Pluralismo

O pluralismo religioso da Congregação Israelita Paulista parece ser uma vocação, marcada desde o início da sua história.
Nos anos 1930, dos cerca de 40 mil judeus alemães que chegaram ao Brasil, refugiados da Alemanha nazista, cerca de 20 mil escolheu viver em São Paulo, em boa parte um grupo de pessoas instruídas, de rica bagagem intelectual e judaica, em boa parte profissionais liberais e homens de negócios das classes média e alta alemãs. Entre eles estava o rabino Fritz Pinkuss, de abençoada memória. Pinkuss, que antes era rabino de Heidelberg, esta disposto a reorganizar a sua vida religiosa e a de tantos imigrantes em terras brasileiras.
Segundo o artigo “Mulheres judias que marcaram época (Rachel Mizrahi, Revista Morashá, setembro de 2004), naquela época a comunidade judaica contava com serviços beneficentes de famílias que por aqui aportaram nas décadas anteriores. Entre elas destaca-se a figura de Céline (Ort) Levy, de origem ashkenazi, porém pertencente à comunidade sefaradi por parte de seu marido, Sylvain Levy. Céline, que além do francês, entendia o alemão, encarregou-se de recepcionar imigrantes asquenazis que chegavam da Alemanha nazista,a partir dos anos 30. Foi ela quem providenciou o salão da antiga Sinagoga da Abolição para os primeiros serviços religiosos. Sem se preocupar com as origens culturais ou diferenças filosóficas dos imigrantes, Céline trabalhou para aproximar os rabinos Fritz Pinkuss, de tradição liberal, e Jacob Mazaltov, então responsável pela condução religiosa da Sinagoga Israelita Brasileira do Rito Português. Mais adiante, em 1936, o rabino Fritz Pinkuss constituiu a Congregação Israelita Paulista, apoiado por algumas famílias ashkenazis — como os Teperman, os Mindlin, os Lafer, os Grinberg e os Klabin, entre outras.

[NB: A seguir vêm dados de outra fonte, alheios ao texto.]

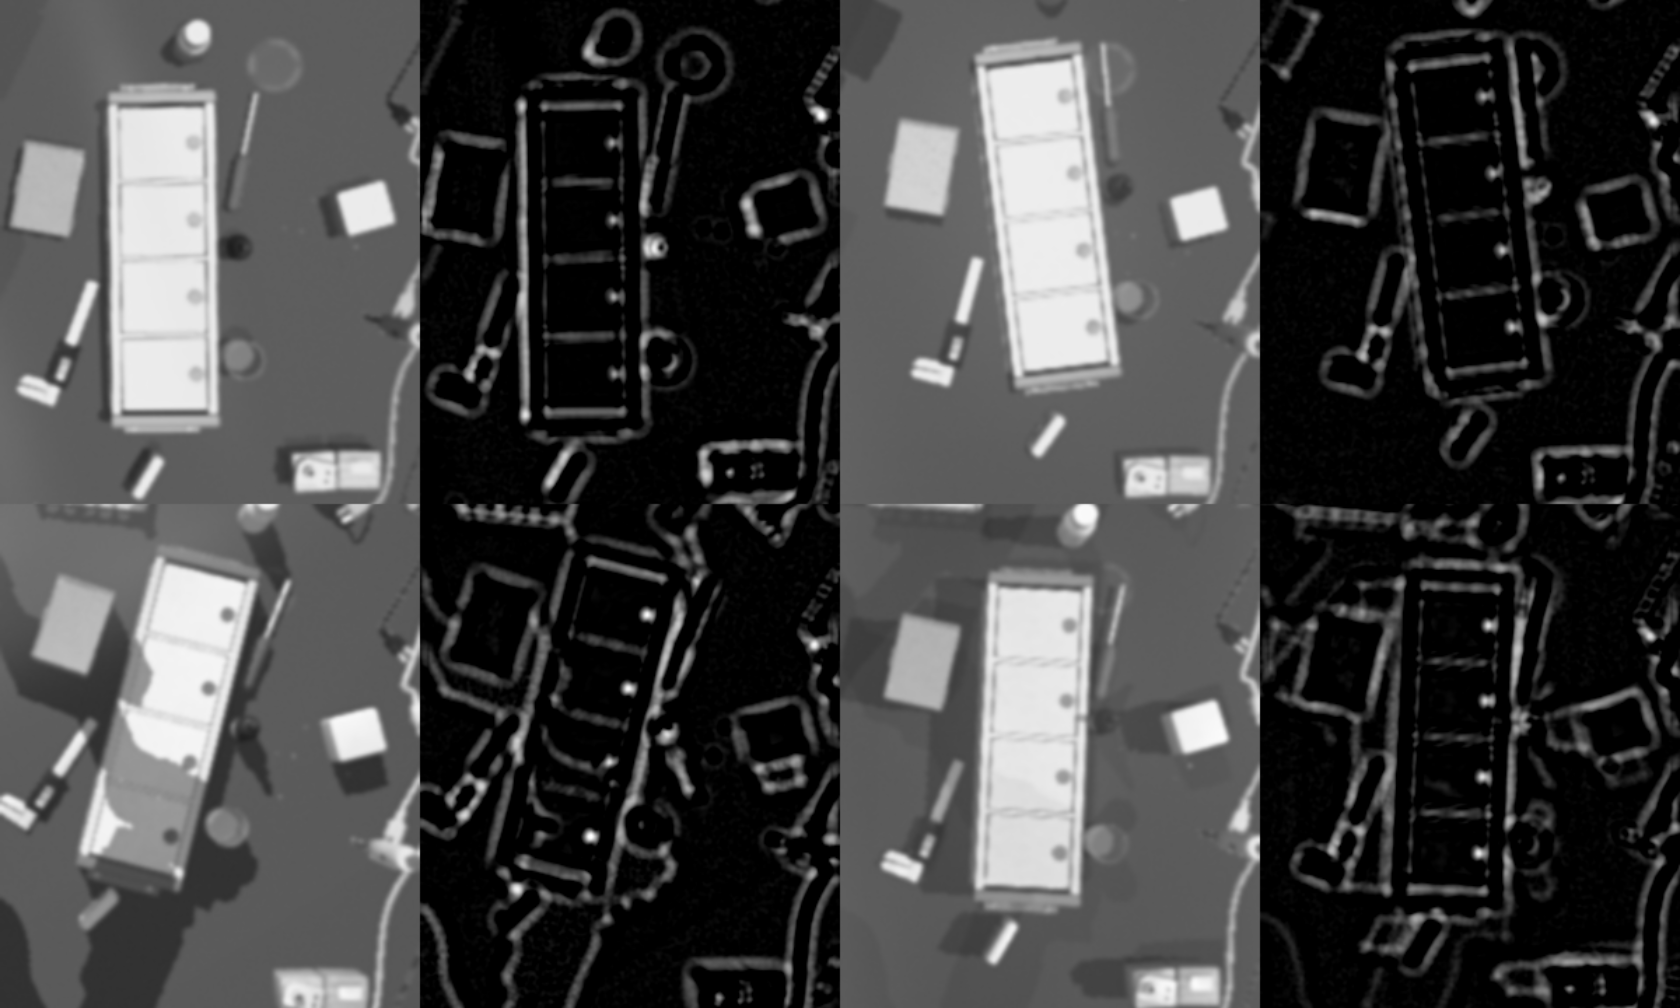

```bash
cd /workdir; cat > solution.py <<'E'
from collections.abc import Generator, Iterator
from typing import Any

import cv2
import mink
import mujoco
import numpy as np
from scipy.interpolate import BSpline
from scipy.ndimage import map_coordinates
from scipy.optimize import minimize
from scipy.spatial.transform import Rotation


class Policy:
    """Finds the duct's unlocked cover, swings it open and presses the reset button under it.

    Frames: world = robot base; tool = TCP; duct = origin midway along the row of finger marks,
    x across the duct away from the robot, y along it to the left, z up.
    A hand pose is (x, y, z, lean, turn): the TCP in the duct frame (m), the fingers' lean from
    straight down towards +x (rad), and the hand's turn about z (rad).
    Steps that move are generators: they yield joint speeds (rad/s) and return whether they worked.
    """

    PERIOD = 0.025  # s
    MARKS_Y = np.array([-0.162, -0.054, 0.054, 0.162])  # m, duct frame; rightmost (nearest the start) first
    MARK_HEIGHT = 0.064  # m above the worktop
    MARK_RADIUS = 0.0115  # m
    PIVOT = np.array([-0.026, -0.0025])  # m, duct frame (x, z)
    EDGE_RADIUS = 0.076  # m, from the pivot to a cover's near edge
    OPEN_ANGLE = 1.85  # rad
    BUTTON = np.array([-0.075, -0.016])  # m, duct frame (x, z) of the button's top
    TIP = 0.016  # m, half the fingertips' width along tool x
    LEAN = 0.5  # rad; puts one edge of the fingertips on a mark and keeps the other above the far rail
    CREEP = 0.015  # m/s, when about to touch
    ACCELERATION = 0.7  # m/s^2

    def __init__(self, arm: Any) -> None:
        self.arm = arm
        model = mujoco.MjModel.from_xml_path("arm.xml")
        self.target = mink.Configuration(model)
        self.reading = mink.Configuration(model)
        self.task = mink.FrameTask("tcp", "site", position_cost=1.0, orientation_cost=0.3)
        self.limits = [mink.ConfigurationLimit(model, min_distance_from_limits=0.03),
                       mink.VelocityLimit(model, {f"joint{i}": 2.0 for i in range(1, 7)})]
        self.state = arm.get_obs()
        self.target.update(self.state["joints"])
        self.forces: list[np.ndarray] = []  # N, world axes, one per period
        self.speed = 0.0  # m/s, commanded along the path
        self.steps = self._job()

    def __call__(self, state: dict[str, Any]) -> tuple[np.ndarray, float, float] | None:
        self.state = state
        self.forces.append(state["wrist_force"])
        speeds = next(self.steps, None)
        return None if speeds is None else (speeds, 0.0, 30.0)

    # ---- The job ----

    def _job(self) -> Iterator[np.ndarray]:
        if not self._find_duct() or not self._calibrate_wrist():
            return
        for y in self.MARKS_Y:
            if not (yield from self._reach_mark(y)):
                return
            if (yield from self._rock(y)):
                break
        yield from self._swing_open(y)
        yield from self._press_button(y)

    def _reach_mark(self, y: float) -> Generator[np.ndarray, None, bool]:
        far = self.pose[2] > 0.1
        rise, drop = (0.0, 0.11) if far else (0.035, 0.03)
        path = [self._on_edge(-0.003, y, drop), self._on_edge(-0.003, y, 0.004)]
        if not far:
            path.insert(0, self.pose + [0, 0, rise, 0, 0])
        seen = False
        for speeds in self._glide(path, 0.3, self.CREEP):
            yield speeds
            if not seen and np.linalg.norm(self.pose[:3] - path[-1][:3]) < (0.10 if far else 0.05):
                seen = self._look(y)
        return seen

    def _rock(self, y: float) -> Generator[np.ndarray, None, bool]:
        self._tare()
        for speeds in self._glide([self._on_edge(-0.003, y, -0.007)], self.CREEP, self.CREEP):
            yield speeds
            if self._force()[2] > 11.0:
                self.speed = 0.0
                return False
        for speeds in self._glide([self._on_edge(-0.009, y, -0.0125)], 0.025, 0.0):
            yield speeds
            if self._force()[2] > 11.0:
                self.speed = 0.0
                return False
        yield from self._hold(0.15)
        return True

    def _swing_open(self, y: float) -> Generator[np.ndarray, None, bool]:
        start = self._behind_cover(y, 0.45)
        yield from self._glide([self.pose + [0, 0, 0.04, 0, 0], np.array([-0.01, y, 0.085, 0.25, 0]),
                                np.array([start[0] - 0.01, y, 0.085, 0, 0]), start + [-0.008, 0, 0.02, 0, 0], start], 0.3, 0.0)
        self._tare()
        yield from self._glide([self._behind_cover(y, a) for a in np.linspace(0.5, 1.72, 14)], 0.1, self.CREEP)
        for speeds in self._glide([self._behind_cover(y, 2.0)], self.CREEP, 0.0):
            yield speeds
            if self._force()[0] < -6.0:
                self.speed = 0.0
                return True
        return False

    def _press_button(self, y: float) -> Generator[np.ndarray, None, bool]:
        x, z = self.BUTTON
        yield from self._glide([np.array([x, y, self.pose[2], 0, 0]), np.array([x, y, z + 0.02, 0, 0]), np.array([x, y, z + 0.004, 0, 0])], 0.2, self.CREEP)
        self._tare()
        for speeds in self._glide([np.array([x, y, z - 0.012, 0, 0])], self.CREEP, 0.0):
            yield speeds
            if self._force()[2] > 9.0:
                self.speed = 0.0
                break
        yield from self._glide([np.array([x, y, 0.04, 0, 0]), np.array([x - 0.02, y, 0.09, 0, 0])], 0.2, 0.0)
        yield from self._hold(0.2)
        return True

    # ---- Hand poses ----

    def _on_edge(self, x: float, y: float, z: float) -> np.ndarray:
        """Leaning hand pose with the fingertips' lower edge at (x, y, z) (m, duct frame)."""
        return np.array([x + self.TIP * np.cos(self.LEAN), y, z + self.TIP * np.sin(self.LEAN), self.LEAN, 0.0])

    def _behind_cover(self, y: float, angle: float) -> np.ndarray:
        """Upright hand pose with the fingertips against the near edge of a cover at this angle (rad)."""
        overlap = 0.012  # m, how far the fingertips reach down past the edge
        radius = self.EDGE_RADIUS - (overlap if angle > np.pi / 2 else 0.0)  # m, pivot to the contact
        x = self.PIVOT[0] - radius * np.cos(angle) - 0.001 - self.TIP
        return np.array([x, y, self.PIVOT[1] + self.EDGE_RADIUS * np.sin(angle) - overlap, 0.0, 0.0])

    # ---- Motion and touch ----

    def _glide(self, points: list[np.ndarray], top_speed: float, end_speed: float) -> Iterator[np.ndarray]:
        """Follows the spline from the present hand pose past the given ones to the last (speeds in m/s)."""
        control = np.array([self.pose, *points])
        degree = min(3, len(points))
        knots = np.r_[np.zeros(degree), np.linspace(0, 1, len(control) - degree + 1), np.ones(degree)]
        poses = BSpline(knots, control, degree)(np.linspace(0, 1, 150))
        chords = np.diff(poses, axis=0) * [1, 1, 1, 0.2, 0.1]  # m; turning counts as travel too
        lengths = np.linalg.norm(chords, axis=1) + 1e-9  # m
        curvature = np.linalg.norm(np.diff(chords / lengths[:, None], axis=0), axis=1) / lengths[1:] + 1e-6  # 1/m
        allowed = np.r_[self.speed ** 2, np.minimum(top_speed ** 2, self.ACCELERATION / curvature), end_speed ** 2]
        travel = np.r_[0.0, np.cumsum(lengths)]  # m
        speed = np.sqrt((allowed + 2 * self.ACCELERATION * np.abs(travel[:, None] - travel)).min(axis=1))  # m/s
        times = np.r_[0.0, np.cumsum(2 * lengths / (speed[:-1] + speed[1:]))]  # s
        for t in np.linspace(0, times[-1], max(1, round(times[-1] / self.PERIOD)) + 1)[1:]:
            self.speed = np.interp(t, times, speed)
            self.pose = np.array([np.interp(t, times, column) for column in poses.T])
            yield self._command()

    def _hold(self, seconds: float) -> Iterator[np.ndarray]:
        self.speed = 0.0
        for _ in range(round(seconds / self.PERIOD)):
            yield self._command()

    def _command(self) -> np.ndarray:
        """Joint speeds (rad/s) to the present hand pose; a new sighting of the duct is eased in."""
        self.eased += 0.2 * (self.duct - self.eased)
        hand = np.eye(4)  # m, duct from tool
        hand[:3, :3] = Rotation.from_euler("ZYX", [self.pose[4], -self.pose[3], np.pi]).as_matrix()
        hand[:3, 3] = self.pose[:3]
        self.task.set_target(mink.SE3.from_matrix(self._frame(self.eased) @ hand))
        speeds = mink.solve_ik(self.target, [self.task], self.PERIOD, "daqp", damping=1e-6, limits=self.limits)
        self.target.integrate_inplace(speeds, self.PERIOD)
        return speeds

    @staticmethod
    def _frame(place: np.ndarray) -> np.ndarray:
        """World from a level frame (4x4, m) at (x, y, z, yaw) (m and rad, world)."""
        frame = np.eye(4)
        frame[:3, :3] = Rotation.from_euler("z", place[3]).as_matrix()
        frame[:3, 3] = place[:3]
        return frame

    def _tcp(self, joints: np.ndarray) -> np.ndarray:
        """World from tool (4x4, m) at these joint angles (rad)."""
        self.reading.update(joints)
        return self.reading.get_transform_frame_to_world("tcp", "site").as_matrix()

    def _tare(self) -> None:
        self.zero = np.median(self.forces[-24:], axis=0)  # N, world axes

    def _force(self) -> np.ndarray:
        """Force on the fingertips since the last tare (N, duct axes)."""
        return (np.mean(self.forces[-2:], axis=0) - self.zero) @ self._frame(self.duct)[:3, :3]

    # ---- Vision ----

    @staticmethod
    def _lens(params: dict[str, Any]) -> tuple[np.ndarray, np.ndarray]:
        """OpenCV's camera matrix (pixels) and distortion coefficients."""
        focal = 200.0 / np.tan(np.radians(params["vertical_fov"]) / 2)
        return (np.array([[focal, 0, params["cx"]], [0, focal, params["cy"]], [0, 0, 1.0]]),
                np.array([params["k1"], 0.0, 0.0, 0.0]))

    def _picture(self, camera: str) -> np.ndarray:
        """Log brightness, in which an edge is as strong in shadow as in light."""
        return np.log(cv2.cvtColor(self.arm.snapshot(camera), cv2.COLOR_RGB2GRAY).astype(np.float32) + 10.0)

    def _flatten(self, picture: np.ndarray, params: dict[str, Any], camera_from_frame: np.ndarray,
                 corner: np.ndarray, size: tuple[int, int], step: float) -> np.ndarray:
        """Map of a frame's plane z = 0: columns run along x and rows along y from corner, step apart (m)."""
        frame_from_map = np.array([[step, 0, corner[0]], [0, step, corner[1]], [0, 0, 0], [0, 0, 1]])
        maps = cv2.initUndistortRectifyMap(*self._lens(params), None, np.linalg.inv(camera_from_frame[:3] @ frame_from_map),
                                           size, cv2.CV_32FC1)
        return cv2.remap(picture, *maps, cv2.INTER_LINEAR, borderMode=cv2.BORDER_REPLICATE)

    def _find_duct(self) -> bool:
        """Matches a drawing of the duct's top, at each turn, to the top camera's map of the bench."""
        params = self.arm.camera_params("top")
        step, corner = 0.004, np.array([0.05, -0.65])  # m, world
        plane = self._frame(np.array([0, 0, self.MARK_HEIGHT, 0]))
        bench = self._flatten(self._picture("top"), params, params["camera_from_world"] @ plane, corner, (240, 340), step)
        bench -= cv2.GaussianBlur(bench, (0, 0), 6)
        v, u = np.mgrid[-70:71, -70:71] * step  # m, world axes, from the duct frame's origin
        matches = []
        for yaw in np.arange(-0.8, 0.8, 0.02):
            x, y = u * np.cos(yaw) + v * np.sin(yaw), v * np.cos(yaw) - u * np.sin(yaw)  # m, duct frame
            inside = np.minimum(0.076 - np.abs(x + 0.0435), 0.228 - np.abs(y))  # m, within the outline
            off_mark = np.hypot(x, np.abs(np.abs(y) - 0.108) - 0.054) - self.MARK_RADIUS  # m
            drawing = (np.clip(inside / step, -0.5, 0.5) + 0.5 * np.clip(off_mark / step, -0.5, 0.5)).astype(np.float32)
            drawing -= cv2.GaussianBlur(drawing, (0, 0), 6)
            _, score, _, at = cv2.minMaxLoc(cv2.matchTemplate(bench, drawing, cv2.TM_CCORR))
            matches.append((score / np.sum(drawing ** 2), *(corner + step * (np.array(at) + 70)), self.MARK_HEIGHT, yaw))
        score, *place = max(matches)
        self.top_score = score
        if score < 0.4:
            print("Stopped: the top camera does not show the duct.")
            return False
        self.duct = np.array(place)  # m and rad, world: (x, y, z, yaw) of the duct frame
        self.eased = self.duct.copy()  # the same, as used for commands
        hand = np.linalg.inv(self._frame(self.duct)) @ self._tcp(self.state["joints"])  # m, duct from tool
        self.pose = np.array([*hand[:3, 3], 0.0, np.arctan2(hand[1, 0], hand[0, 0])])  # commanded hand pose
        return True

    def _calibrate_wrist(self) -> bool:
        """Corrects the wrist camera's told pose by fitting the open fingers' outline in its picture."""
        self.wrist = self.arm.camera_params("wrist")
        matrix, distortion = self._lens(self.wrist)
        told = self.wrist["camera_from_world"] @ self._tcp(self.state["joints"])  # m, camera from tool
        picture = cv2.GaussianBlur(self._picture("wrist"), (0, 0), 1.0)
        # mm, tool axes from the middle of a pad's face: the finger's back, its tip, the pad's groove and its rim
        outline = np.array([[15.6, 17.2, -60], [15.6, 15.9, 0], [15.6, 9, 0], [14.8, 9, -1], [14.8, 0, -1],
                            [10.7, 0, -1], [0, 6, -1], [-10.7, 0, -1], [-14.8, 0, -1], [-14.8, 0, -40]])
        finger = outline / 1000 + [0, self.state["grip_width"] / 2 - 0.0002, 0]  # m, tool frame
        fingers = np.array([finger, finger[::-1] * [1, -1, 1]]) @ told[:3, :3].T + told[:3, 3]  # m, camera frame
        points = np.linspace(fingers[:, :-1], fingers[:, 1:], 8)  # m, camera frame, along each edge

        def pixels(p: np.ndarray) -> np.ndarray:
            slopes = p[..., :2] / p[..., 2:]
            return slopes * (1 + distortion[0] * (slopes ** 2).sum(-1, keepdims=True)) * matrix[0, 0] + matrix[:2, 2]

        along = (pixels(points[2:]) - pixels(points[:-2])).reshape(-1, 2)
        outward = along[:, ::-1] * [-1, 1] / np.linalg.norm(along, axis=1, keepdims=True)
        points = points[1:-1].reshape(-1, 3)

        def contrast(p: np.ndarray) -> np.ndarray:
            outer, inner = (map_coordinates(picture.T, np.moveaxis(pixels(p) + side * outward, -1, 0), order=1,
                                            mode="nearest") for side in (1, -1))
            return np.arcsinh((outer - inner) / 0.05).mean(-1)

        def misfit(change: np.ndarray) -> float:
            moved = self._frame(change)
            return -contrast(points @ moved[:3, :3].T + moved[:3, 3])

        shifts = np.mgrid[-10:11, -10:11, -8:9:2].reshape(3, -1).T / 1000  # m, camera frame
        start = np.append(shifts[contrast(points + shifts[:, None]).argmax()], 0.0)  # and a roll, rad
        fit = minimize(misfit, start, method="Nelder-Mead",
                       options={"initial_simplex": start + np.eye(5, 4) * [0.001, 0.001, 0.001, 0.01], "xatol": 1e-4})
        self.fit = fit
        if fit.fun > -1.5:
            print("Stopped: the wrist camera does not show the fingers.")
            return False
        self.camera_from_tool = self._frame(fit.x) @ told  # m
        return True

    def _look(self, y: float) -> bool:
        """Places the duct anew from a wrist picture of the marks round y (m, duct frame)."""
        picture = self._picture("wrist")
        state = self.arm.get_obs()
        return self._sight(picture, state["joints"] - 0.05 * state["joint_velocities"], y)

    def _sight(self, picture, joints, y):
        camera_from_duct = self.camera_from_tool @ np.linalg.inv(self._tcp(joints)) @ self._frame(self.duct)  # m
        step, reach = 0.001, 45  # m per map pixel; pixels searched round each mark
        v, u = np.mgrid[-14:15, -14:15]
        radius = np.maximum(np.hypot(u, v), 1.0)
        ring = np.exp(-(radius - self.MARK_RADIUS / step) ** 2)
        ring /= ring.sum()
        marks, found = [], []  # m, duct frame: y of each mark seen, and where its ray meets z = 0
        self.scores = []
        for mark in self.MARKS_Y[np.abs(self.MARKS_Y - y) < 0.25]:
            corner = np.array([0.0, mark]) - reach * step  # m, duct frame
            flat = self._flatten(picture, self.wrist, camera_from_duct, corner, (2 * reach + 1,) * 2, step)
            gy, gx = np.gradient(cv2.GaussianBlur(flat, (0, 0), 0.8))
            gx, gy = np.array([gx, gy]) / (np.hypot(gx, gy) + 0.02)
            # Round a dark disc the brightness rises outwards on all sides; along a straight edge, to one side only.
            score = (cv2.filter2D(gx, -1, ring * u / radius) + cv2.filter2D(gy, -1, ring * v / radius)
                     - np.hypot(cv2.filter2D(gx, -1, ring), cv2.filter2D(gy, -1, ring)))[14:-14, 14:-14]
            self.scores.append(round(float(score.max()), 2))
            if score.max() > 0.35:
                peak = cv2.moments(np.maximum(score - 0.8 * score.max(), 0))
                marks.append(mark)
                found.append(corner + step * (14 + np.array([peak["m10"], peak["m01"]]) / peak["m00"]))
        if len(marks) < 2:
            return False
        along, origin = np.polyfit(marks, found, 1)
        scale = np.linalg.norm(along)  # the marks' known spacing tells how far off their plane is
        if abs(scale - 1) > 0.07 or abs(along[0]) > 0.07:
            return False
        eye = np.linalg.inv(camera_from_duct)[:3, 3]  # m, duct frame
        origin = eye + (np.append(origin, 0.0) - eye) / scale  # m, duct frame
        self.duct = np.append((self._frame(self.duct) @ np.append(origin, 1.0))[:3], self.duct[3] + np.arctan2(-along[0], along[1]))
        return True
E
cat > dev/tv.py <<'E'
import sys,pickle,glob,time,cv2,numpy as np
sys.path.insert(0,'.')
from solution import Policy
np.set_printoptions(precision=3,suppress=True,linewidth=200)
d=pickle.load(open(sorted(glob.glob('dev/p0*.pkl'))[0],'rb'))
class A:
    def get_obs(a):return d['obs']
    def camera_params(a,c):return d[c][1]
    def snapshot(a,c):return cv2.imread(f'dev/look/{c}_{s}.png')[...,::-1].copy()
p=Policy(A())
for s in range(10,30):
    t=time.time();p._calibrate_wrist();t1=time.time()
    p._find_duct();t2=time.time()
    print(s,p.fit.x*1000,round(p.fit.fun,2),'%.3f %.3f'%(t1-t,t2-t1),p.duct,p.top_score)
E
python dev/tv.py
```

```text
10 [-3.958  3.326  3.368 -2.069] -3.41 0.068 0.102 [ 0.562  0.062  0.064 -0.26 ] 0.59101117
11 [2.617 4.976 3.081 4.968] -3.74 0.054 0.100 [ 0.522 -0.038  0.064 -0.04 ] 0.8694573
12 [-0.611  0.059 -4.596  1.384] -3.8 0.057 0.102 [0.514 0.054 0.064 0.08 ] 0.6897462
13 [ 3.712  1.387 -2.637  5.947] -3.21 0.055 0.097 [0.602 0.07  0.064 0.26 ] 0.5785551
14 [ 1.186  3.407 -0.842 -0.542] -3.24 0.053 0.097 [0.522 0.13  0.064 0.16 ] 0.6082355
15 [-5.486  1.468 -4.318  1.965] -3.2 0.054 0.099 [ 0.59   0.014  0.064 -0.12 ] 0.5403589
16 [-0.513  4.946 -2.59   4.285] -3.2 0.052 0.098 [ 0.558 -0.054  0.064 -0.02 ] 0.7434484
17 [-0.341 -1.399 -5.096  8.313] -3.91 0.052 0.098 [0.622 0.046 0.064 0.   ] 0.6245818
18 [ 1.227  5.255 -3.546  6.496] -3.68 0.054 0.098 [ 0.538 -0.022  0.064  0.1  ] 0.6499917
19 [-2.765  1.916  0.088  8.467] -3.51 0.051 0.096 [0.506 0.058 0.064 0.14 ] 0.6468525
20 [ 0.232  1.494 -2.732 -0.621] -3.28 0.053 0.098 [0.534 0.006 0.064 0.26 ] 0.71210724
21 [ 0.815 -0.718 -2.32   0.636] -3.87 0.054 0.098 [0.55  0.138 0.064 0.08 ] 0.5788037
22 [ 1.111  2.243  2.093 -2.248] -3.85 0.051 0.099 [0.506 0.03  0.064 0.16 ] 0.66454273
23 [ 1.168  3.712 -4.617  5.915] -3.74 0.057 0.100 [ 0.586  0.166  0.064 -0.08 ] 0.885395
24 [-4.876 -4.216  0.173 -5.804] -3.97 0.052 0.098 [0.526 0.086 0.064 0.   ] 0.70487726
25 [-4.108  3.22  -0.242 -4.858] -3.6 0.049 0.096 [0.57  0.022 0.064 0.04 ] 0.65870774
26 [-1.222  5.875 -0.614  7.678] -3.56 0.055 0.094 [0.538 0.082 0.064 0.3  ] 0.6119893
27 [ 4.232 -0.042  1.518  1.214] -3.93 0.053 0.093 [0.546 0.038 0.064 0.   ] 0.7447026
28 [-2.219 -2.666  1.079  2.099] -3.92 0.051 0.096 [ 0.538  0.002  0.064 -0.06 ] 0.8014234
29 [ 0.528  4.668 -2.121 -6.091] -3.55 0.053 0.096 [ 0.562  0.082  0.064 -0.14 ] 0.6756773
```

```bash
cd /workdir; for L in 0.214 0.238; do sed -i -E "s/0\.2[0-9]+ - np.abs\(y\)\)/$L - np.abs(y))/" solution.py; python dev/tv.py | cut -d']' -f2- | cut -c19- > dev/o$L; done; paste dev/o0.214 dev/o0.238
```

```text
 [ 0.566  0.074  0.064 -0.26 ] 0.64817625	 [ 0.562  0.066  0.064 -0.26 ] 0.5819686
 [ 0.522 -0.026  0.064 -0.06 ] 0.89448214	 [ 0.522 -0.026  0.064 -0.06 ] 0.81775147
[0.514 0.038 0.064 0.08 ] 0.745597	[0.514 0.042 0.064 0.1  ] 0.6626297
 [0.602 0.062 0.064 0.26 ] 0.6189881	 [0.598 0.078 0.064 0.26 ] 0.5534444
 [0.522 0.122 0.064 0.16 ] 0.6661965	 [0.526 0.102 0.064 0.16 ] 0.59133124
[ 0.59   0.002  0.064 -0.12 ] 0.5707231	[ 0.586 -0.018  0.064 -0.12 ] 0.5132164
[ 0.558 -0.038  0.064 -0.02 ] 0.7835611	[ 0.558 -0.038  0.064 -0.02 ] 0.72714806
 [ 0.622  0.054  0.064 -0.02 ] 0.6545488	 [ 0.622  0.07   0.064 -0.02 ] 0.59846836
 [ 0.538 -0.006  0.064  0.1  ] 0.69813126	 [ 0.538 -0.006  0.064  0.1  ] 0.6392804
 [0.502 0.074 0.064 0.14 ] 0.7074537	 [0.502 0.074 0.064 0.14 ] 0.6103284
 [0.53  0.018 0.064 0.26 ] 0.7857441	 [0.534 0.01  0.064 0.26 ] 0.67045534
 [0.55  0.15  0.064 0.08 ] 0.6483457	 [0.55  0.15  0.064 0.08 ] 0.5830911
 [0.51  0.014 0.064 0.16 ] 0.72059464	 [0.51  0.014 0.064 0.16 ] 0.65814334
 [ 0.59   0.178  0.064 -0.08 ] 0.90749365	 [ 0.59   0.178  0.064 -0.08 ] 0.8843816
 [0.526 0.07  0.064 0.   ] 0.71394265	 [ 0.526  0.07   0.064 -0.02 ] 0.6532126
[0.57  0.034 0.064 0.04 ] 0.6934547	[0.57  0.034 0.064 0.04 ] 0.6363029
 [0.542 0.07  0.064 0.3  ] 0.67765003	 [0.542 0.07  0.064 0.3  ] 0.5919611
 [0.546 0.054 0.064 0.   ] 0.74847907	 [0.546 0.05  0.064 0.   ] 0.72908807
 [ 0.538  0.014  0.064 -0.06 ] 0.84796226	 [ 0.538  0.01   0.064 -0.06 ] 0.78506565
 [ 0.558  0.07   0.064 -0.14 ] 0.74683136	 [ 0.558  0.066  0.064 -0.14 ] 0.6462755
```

Ao longo destes mais de 70 anos de existência, com uma visão ampla de mundo e pluralista de judaísmo, a CIP cresceu e se tornou a maior congregação judaica da América Latina. Ao lado e depois do rabino Pinkuss z´l, a CIP, que já teve em sua época um importante núcleo ortodoxo, contou também com rabinos de formação ortodoxa, conservadora e reformista, que muito contribuíram e contribuem para a formação da identidade da congregação.
Nas palavras do rabino Henry Sobel, rabino da CIP de 1970 a 2007 e que marcou época na história da congregação, “não há palavras que expressem adequadamente nossa gratidão aos fundadores da Congregação Israelita Paulista. Seu exemplo de coragem, esperança e fé nos inspira até hoje, e certamente continuará inspirando as futuras gerações da CIP… nós, os sucessores, estamos decididos a preservar, consolidar e levar adiante a obra que nos foi legada. Temos como diretriz a célebre frase do filósofo dinamarquês Soren Kierkegaard: A vida só pode ser compreendida olhando-se para trás; mas só pode ser vivida olhando-se para frente. Assim o é com a vida da nossa Congregação.” (Revista CIP – 65 Anos, março de 2002).